Vous est-il déjà arrivé de vous concentrer vigoureusement, les yeux rivés sur votre modèle, de courber votre dos et de constituer une tension importante dans votre corps, de vous retrouver le poignée figé, lié, possédé par l’acte de bien réussir ce que vous lui avez demandé de réaliser?
La tension oculaire chez l’artiste, c’est récurrent. En témoigne Joseph Garibaldi, peintre de la fin du 19ème début 20ème. Il est devenu un artiste du post-impressionnisme malgré lui. La tension dans les poignées témoignent de l’impuissance que nous pouvons parfois ressentir lorsque le dessin ne donne pas ce que nous voulons. Le dos, s’immobilise, et les épaules toisent les oreilles, vous atteignez la crispation à son paroxisme.
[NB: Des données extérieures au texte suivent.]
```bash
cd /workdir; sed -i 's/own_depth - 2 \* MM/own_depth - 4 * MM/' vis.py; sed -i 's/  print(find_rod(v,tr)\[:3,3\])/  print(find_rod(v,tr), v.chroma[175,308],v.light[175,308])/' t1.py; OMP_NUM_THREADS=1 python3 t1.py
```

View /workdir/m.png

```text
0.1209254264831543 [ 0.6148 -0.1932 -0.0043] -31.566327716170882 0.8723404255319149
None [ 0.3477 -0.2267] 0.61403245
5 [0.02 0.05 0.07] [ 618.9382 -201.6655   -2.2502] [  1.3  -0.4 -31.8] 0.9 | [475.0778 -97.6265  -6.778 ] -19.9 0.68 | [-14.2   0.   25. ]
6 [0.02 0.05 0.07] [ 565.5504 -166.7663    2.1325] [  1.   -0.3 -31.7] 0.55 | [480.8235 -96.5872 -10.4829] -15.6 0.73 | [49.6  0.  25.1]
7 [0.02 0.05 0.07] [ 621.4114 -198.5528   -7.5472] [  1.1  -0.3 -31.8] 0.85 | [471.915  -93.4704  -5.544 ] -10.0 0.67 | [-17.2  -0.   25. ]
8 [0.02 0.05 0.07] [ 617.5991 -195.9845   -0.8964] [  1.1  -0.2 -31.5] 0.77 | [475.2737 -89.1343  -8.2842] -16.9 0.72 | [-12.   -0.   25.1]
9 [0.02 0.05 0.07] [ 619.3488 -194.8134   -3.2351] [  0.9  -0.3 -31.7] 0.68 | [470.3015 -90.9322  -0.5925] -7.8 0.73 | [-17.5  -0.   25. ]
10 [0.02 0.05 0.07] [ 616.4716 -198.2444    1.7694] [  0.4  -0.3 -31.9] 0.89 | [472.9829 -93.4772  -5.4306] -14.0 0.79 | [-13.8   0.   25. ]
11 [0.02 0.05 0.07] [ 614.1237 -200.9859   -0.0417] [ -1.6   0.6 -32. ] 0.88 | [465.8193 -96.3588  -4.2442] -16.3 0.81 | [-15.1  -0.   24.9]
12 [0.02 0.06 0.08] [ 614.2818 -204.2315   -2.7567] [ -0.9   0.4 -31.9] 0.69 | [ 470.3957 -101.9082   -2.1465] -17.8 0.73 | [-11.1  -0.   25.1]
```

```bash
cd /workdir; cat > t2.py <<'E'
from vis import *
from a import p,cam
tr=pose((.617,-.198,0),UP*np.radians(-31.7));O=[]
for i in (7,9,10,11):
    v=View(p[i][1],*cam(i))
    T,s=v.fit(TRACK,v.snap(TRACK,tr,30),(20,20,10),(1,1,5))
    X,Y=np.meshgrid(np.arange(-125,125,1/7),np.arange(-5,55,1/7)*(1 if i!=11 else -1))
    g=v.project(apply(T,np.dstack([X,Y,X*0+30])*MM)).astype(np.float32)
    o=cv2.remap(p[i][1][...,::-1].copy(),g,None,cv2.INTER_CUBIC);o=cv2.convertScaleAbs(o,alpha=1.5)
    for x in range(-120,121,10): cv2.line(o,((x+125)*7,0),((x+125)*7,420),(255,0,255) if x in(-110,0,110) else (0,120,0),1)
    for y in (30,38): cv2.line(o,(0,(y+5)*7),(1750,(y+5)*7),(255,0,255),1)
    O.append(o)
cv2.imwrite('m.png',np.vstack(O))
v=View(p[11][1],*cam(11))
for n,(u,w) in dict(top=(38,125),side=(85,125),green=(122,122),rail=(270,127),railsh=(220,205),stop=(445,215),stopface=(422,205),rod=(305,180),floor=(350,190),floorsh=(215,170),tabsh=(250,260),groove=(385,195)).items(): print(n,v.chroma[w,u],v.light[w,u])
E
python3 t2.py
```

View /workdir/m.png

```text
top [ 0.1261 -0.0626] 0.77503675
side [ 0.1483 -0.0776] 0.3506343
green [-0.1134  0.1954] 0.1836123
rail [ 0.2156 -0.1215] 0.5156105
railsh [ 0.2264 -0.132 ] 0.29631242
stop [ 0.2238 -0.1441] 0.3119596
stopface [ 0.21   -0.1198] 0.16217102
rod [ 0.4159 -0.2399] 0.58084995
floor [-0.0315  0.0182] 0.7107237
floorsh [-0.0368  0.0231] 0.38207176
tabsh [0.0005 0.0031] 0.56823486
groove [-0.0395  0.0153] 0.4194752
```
L’approche du dessin est un état d’être. Ce qui va en sortir de plus profond, c’est une réciprocité, ce qui va en ressortir de plus effervescent, c’est de gagner du style. Être artiste, c’est vivre cet état d’être au moment de la création, on s’identifie au modèle, la mouvement de la main est fluide. Ce sont des éléments qui prédisposent que le corps et l’esprit soient inextricablement connectés. Il n’y a pas de distinction tranchée entre le mental et le physique. L’un comme l’autre va conditionner l’état de l’artiste. Comme l’artiste devient conscient que le mental et que le physique le conditionne, il ne peut qu’admettre que la canalisation d’un de ces deux aspects renforcent l’un et l’autre et accélère son développement. L’artiste s’offre une condition optimum pour la pratique du dessin s’il réduit, par exemple, considérablement ses tensions physiques. La tension déforme la réception de l’impression, du champ d’information, et tend à immobiliser le caractère fluide du mouvement des yeux et réduit son champs de vision. Il empêche la précision, la rapidité, et la souplesse dans la main. Les yeux sont des instruments faits pour la mobilité. Cela ne veut pas dire qu’il faut le forcer à fixer son attention pendant longtemps. Quand il y a tension, nous perdons cette subtilité évanescente que nous offre la perception visuelle. Les yeux sont comme l’eau, essayer de se concentrer en permanence de manière précise c’est comme essayer de maintenir un liquide dans la main, plus nous serrons le poing, et moins le liquide reste dans la main. Il s’échappe.
Mon conseil
1 – D’abord, de manière très protocolaire, prévoyez un break entre les deux heures de pose du modèle vivant, si deux heures il y a.
2 – Tentez de défocaliser le regard pour absorber les images dans la conscience, sans intensité. Le désir de posséder ce que l’on voit nous fait perdre très rapidement toute capacité à saisir ce qu’il y a à saisir.
3 – Regardez le plus loin possible, là où c’est possible, toutes les 20 minutes.